Good practices for designing Open Data learning experiences

Finding new ways and materials to create engaging, meaningful, and interesting learning experiences is always a challenge. In a data-driven world, the vast amount of available data is not just a powerful resource to enhance learning, it’s also a tool for developing important, 21st century skills.

 

 

Open Data, which is data that’s freely available without technical or legal restrictions, is increasingly being shared by governments, research institutions, NGOs, and individuals. Open datasets about air or water quality, transport, government spending, natural resources, and demographics are just a few examples available through national, regional, or institutional open data portals.

 

 

Imagine learning with real, timely, and tangible data. It’s a picture of the real world, one that can open minds.

 

 

Would you like to make use of this rich resource to design learning experiences? 

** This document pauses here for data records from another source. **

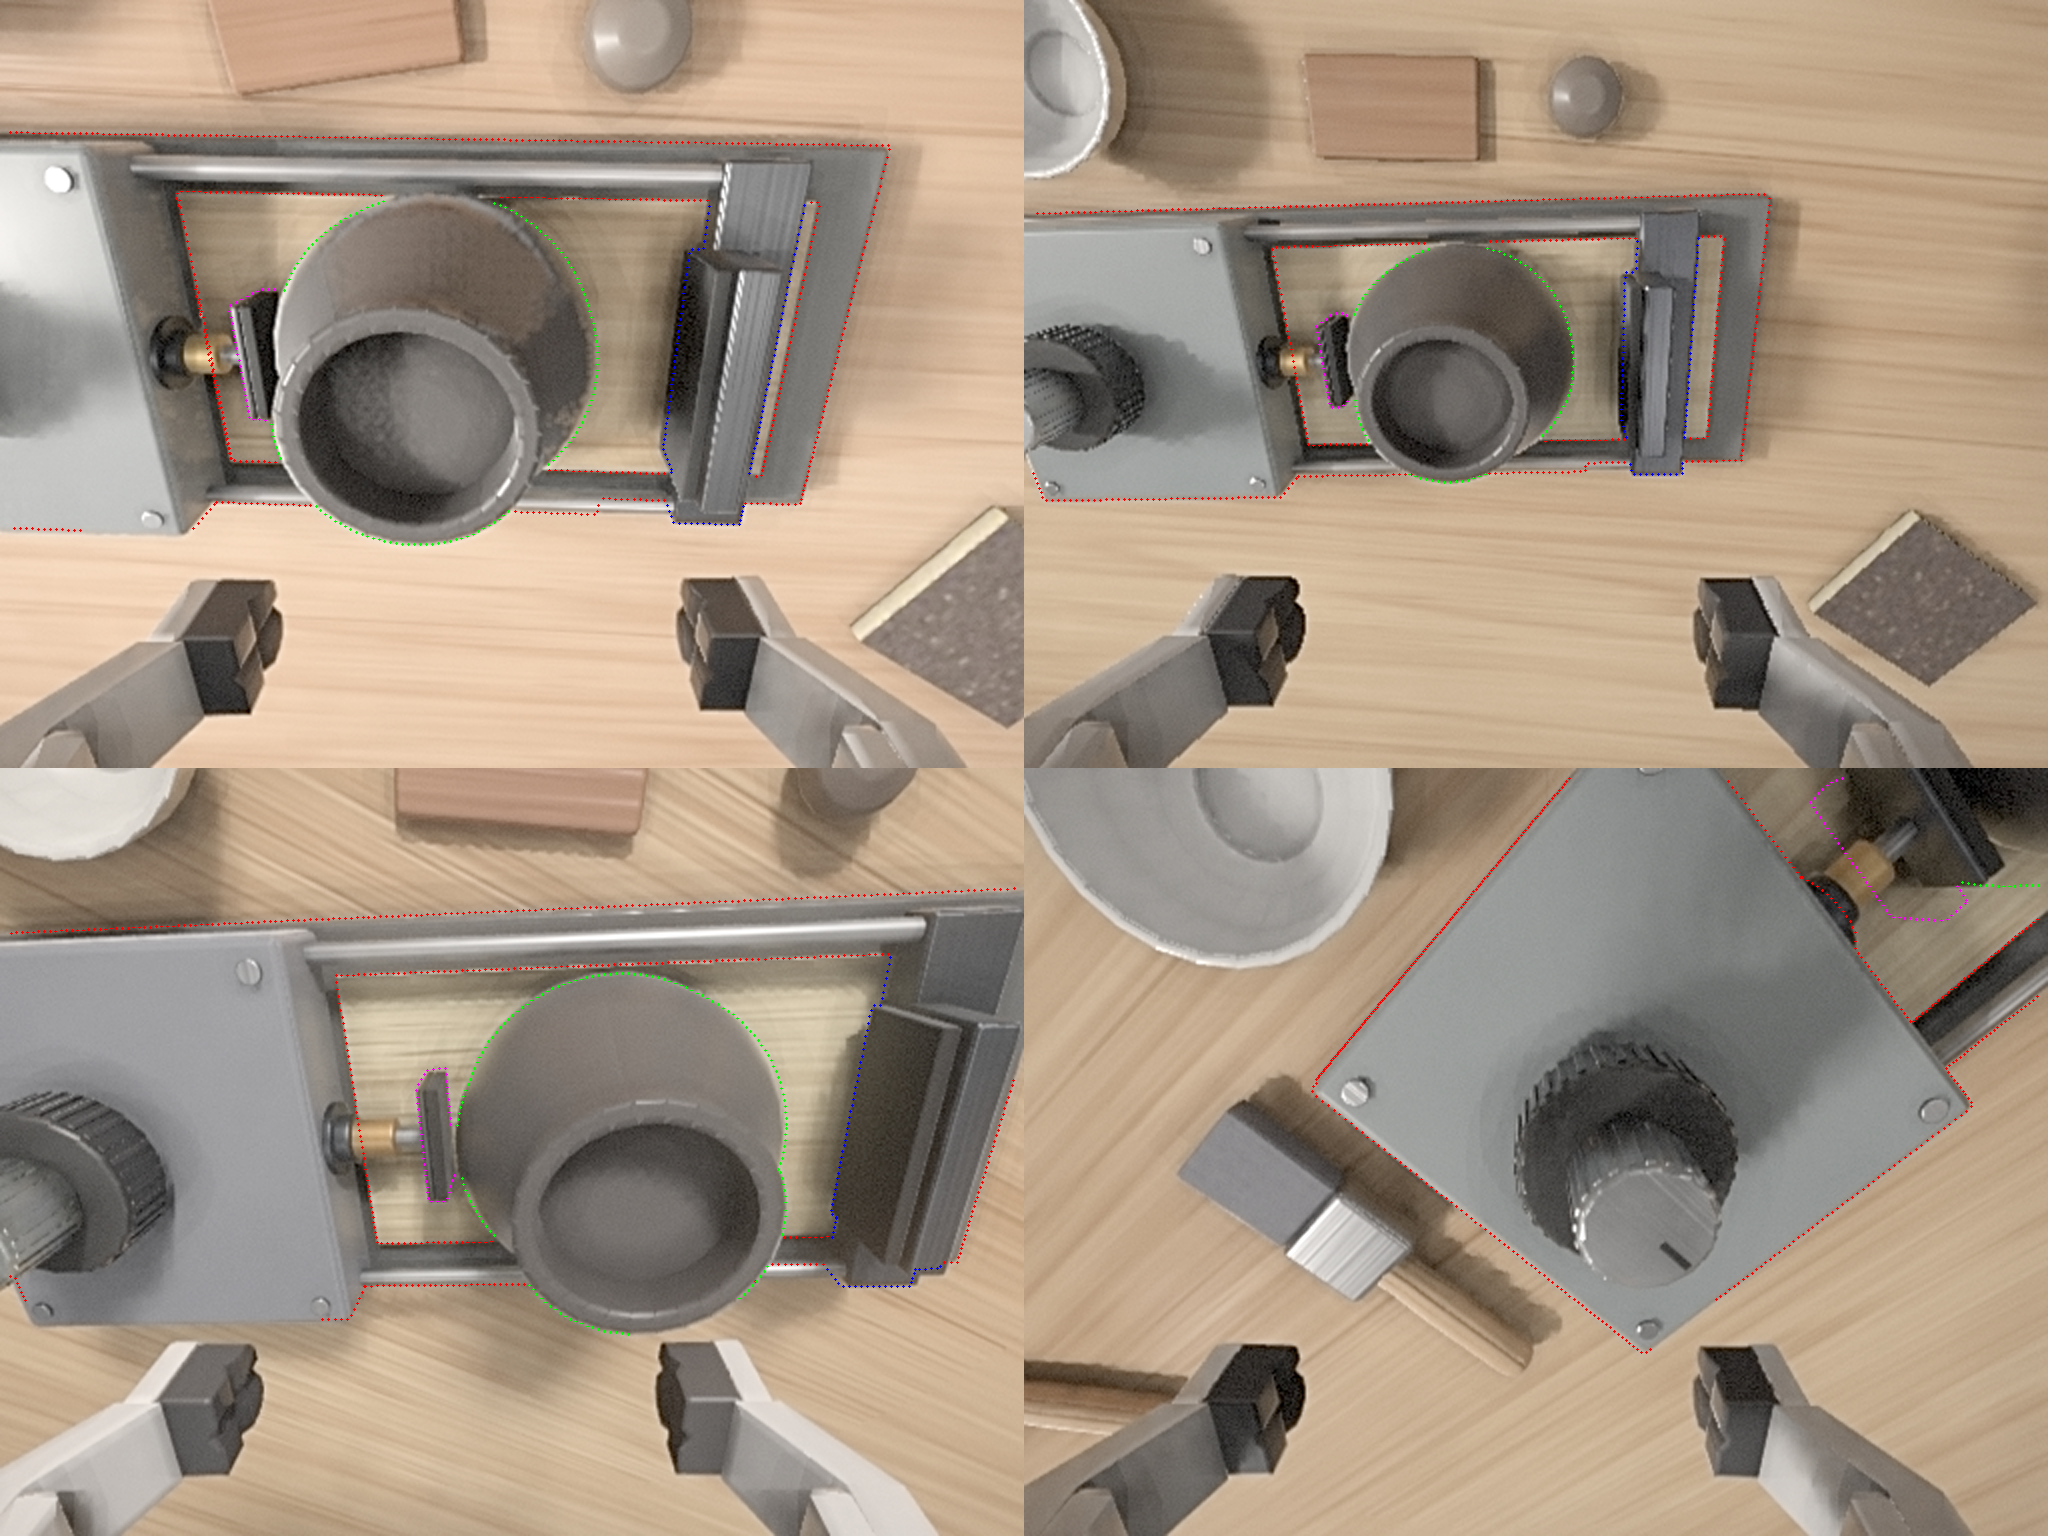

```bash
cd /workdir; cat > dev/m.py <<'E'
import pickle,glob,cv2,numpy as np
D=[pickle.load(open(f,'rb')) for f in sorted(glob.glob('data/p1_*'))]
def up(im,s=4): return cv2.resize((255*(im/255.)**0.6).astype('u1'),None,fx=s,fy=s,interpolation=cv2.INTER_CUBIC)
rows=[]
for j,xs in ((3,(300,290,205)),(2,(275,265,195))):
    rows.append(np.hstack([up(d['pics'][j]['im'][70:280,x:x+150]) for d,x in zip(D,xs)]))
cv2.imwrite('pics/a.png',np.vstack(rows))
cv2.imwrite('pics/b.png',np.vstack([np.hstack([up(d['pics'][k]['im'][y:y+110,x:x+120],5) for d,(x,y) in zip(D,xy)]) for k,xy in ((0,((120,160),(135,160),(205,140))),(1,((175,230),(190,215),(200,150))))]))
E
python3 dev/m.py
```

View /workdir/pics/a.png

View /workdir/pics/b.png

You don’t need to be a data scientist to make sense of open data, just curious and open-minded

During my doctoral research in the use of Open Data in elementary schools, I have developed interventions in schools, systematically designing with teachers and young students authentic and game-based open data learning designs. I have seen increased the students’ motivation for learning, and their awareness on social issues, which aligns with their curiosity and desire to be heard. Witnessing the impact of Open Data in students has inspired me to share these good practices. 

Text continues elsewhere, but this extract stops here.